Ian T. Zimmerman <itz@rahul.net> asked:

On the machine where I'm the only real user, I run fetchmail as root
from a cron job, like this:

 fetchmail -u "itz" -p POP3 -s bolero.rahul.net

This used to work as is (with no .fetchmailrc file in root's home
directory) with the last version I had (1.7 or 1.8, I don't
remember).  But with 2.0, it RECPs all mail to the local root user,
unless I create a .fetchmailrc in root's home directory containing:

 skip bolero.rahul.net proto POP3
        user itz is itz

It won't work if the second line is just "user itz".  This is silly.  

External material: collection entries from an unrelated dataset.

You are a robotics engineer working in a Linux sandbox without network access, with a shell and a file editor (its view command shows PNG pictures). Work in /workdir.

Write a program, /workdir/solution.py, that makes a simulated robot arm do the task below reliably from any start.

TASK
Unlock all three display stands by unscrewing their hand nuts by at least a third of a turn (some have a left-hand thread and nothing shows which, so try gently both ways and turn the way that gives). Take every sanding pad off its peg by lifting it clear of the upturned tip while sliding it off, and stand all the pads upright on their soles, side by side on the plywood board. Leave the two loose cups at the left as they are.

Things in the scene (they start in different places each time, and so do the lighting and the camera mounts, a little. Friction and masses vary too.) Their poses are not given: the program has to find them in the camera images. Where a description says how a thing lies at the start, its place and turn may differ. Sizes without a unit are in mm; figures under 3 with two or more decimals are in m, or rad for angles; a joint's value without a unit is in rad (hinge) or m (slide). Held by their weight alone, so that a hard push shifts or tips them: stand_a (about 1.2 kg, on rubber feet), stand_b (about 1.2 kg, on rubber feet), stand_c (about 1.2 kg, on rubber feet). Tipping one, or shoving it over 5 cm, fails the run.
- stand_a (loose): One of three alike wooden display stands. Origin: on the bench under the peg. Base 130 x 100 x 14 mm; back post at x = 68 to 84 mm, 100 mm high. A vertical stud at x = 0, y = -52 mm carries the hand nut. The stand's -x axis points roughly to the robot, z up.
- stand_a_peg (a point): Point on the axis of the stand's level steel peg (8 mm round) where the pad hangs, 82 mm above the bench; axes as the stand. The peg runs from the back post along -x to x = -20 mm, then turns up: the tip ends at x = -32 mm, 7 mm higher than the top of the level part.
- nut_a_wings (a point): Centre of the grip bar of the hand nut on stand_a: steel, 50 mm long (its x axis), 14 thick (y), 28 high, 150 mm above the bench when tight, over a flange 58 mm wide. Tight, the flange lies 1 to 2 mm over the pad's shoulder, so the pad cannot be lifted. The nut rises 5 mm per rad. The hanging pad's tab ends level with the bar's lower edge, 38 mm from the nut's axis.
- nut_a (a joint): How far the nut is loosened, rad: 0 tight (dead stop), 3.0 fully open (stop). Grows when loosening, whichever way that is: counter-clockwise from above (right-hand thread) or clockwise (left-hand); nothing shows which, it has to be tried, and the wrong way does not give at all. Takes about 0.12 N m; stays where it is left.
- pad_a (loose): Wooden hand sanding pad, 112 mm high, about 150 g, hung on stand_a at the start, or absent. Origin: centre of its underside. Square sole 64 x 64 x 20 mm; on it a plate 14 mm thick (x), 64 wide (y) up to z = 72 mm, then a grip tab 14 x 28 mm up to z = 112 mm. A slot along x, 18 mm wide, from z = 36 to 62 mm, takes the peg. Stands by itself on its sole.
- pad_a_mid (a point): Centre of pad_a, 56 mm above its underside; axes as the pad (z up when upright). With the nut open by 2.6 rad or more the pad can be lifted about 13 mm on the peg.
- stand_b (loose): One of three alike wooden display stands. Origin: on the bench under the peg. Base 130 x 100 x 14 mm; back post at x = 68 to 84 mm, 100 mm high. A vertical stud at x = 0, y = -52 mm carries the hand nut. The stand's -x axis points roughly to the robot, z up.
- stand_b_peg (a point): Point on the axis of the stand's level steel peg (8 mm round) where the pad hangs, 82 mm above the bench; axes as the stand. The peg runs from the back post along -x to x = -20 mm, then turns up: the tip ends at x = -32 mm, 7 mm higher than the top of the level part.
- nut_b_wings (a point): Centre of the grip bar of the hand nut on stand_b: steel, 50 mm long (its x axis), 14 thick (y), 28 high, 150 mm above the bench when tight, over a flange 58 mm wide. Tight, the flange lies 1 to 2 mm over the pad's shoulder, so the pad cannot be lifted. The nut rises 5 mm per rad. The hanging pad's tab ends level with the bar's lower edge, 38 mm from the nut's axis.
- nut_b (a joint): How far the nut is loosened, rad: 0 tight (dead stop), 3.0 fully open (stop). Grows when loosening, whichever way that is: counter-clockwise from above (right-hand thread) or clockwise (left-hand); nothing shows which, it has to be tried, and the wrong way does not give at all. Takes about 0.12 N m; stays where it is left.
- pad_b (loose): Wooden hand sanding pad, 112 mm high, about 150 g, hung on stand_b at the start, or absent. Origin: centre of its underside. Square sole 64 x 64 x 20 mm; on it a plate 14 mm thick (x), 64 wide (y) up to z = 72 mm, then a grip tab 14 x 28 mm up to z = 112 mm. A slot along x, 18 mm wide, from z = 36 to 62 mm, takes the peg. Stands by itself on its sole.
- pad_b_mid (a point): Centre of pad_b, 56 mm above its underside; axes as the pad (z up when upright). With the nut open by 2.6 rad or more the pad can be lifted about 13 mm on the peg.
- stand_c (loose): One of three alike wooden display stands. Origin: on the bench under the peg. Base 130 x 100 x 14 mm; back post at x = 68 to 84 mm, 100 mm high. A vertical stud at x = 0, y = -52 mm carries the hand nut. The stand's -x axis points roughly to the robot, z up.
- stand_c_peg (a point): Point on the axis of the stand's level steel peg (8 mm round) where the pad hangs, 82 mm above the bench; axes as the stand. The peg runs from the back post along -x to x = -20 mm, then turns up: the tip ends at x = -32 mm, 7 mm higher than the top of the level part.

It seems fetchmail decides to RECP the `default local user' (ie. the
uid running fetchmail) unless there are local aliases, and the
`default' aliases (itz->itz) don't count.  They should.

Answer:

No they shouldn't.   I thought about this for a while, and I don't much
like the conclusion I reached, but it's unavoidable.  The problem is
that fetchmail has no way to know, in general, that a local user `itz'
actually exists.

"Ah!" you say, "Why doesn't it check the password file to see if the remote
name matches a local one?"  Well, there are two reasons.

One: it's not always possible.  Suppose you have an SMTP host declared
that's not the machine fetchmail is running on?  You lose.

Two: How do you know server itz and SMTP-host itz are the same person?
They might not be, and fetchmail shouldn't assume they are unless
local-itz can explicitly produce credentials to prove it (that is, the
server-itz password in local-itz's .fetchmailrc file.).

Once you start running down possible failure modes and thinking about
ways to tinker with the mapping rules, you'll quickly find that all the
alternatives to the present default are worse or unacceptably
more complicated or both.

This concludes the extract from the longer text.